The kids are worried — and they should be. They are watching their inhabitable world disintegrate at an increasing pace.
They’re angry, and have every right to be. They are not seeing any meaningful global effort to preserve a planet for them to exist on.
They don’t trust the grown-up power structure, and who can blame them? Time and again they’ve been dismissed with condescension and disdain by adults who have no vested interest in doing anything to slow the effects of climate change.
In the face of all that, they are trying — desperately, because desperation is the only option at this point — to raise consciousness, organize movements, generate action and force change as if their lives depend on it.
Because they do.
That ought to be enough to motivate the world’s adult population. Particularly if you are a parent or grandparent of any of these kids, or you simply care about them, how could you possibly be opposed to something that might help save them?
That’s the question Greta Thunberg keeps asking. The 16-year-old Swedish girl has become the face and voice of young people worldwide, not really promoting climate change action so much as insisting that adults take it seriously. She is wise, courageous and determined beyond her years — leading perhaps to the question of why someone older could not have done the same things. I think the answer is that no one would have paid nearly as much attention. Greta was a curiosity who turned into a phenomenon, thanks in large part to the digital-age dissemination of her message. That said, it is her insistent message that has endured after the novelty of a teen heroine was no longer was the story of the day.
Only a year or so ago, Greta drew attention with her first school strike for climate change action. She turned out to be articulate, persistent and forceful in a non-threatening way. Her peers paid attention. Last Friday, millions of young people (and to be fair, a lot of adults) around the world congregated in “climate strikes” to demand more than lip service. Students at Liberty Bell High School used their lunch break to gather. Another group formed in downtown Winthrop.

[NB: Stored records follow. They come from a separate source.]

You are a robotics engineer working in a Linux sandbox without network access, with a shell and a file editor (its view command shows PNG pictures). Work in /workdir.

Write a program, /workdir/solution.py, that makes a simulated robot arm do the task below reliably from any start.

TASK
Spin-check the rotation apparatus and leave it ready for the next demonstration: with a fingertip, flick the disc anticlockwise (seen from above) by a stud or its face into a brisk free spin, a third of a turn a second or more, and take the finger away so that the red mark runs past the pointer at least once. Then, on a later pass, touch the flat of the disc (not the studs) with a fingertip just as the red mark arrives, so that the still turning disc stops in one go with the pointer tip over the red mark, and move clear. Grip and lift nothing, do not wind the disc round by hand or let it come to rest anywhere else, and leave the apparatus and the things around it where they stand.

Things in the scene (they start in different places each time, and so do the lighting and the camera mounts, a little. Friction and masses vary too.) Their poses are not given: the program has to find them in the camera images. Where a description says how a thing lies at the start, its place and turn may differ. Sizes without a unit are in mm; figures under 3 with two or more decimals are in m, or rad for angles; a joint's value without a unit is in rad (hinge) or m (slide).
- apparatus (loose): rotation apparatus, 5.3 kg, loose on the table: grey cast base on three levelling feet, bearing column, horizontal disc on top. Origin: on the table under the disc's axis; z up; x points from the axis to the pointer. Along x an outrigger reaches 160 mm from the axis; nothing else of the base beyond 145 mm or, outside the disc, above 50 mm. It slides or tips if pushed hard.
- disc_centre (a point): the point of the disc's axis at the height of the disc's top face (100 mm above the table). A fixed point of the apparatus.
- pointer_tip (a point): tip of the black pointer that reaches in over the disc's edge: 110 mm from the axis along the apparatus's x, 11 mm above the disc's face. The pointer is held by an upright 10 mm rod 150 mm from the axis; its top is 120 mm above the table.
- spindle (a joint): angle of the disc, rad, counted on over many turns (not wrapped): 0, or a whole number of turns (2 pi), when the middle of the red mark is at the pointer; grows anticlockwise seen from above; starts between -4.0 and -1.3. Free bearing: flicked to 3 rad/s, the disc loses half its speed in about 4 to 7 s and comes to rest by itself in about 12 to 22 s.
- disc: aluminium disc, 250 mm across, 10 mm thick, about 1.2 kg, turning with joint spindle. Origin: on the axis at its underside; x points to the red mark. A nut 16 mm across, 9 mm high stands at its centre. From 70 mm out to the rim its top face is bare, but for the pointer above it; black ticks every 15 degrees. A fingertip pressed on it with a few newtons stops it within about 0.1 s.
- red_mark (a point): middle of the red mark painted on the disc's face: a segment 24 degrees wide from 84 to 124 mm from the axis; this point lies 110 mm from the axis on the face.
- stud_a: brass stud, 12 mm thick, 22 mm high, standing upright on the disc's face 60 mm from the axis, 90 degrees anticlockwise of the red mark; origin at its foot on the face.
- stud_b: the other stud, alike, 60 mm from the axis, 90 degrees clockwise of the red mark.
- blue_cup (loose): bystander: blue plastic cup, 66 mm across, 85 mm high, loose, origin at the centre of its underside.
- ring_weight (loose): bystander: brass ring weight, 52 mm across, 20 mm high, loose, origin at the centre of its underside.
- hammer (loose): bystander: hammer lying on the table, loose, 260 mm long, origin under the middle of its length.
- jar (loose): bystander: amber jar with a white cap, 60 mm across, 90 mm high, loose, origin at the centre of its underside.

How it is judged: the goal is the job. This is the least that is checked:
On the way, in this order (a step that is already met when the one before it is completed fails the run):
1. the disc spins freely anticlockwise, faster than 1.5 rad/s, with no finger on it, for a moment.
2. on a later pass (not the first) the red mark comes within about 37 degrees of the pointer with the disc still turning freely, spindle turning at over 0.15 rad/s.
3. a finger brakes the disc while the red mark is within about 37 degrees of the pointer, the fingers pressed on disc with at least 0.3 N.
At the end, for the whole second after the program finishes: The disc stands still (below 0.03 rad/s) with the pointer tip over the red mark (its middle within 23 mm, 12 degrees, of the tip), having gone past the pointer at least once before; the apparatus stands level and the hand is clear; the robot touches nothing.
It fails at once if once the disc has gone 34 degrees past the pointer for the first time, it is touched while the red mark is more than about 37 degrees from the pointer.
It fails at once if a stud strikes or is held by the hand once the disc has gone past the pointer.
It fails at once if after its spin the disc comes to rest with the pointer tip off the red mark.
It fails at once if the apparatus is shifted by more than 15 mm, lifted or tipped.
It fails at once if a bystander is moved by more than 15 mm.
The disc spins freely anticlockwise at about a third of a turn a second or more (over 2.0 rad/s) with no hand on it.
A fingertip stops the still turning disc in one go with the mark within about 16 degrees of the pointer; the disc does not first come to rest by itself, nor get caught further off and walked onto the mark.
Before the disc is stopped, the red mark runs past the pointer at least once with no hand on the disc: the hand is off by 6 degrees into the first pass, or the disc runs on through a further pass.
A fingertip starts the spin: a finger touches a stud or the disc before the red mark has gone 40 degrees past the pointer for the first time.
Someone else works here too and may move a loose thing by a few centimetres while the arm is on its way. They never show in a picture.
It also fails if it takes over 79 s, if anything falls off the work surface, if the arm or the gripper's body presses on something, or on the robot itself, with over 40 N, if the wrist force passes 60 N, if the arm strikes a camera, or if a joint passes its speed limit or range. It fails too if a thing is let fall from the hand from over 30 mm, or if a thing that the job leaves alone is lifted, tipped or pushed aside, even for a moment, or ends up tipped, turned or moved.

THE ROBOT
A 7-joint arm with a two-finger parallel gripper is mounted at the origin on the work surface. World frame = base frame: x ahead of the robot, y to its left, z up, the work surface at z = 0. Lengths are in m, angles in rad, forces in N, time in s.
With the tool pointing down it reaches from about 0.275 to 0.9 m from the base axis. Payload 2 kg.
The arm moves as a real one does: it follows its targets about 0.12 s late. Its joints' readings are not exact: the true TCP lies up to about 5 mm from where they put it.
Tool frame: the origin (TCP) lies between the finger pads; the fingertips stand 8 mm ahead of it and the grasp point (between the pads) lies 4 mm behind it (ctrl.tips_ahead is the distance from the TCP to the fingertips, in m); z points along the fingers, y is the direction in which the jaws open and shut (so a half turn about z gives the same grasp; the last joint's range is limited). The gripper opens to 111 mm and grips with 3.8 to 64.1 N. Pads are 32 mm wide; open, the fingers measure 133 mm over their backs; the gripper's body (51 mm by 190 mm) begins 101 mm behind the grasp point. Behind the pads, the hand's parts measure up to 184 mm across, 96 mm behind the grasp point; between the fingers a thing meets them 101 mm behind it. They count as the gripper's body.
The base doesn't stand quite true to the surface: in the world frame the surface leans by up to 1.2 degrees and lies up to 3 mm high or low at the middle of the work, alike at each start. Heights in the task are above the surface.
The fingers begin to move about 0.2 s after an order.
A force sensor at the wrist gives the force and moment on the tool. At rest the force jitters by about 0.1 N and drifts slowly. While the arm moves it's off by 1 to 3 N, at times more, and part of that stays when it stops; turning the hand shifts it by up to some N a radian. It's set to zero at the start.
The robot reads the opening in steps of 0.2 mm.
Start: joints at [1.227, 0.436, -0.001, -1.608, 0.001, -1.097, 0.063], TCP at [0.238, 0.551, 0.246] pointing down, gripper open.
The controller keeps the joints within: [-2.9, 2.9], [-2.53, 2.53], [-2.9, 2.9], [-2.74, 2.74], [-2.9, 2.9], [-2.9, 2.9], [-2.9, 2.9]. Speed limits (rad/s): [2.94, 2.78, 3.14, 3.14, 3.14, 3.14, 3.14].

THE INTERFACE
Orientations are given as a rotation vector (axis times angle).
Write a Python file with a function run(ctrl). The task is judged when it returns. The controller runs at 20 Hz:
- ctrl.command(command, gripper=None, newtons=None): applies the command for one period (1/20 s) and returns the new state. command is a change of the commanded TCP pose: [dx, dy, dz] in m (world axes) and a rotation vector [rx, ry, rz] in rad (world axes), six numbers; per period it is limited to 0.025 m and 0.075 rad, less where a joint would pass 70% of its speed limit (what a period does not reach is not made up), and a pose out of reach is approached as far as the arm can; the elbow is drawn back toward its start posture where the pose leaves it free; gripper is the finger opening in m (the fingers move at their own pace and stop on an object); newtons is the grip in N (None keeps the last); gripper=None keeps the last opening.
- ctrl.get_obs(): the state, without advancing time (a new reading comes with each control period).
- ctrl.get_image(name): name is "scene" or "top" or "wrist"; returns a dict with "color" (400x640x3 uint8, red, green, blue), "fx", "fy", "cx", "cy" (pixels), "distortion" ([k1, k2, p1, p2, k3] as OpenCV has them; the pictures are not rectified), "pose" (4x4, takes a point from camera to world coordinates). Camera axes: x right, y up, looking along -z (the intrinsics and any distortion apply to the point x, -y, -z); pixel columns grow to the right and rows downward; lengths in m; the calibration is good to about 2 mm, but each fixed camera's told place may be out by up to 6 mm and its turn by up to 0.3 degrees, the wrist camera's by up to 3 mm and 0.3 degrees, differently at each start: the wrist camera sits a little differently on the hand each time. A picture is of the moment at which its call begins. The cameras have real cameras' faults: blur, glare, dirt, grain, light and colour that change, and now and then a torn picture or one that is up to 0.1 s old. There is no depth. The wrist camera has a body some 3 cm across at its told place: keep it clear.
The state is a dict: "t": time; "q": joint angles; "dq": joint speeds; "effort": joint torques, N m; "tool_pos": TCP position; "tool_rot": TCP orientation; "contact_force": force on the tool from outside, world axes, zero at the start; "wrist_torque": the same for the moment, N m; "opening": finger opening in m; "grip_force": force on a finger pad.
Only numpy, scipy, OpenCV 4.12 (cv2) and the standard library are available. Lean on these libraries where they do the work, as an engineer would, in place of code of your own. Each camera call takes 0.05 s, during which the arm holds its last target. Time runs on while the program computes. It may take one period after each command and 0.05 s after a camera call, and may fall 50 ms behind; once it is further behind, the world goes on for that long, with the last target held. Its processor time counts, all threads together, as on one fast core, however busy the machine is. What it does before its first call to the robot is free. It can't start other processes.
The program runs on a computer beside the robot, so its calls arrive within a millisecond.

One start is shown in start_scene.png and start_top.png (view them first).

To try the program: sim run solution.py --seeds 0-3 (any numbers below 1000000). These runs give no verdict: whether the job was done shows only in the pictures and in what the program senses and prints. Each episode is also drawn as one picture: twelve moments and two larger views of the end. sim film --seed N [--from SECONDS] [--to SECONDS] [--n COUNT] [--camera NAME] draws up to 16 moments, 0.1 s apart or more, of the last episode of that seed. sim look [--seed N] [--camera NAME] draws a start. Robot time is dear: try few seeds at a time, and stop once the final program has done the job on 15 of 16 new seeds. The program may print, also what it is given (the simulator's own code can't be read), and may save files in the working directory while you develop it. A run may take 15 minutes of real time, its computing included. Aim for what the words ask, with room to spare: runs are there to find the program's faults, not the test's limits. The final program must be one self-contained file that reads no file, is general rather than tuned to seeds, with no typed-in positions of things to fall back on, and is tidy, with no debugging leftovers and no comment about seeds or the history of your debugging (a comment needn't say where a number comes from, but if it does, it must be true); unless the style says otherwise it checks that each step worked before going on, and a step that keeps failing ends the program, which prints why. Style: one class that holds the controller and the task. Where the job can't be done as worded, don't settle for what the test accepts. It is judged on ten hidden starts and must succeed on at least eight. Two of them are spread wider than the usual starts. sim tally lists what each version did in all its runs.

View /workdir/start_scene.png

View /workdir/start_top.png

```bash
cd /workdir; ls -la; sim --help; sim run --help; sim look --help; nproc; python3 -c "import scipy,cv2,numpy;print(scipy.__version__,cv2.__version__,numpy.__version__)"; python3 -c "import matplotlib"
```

Greta has, in her public appearances, typically been composed and direct. But speaking at a panel during the United Nations climate summit this week, her impassioned, more-strident words unleashed emotions. She became visibility agitated and briefly wept, likely out of both exhaustion and frustration. In that moment, I realized that Greta, for all her worldliness, is after all a teenager who simply wants to grow up and have a life.
Hearing her words, and to a lesser extent seeing them in print, you feel the anguish that underlies her activism. She’s clearly dismayed that, instead of reacting responsibly, many adults are disingenuously drafting off her dramatic profile and youthful energy. Here’s some of what she said at the UN gathering:
“I shouldn’t be up here. I should be back in school on the other side of the ocean. Yet you all come to us young people for hope. How dare you?”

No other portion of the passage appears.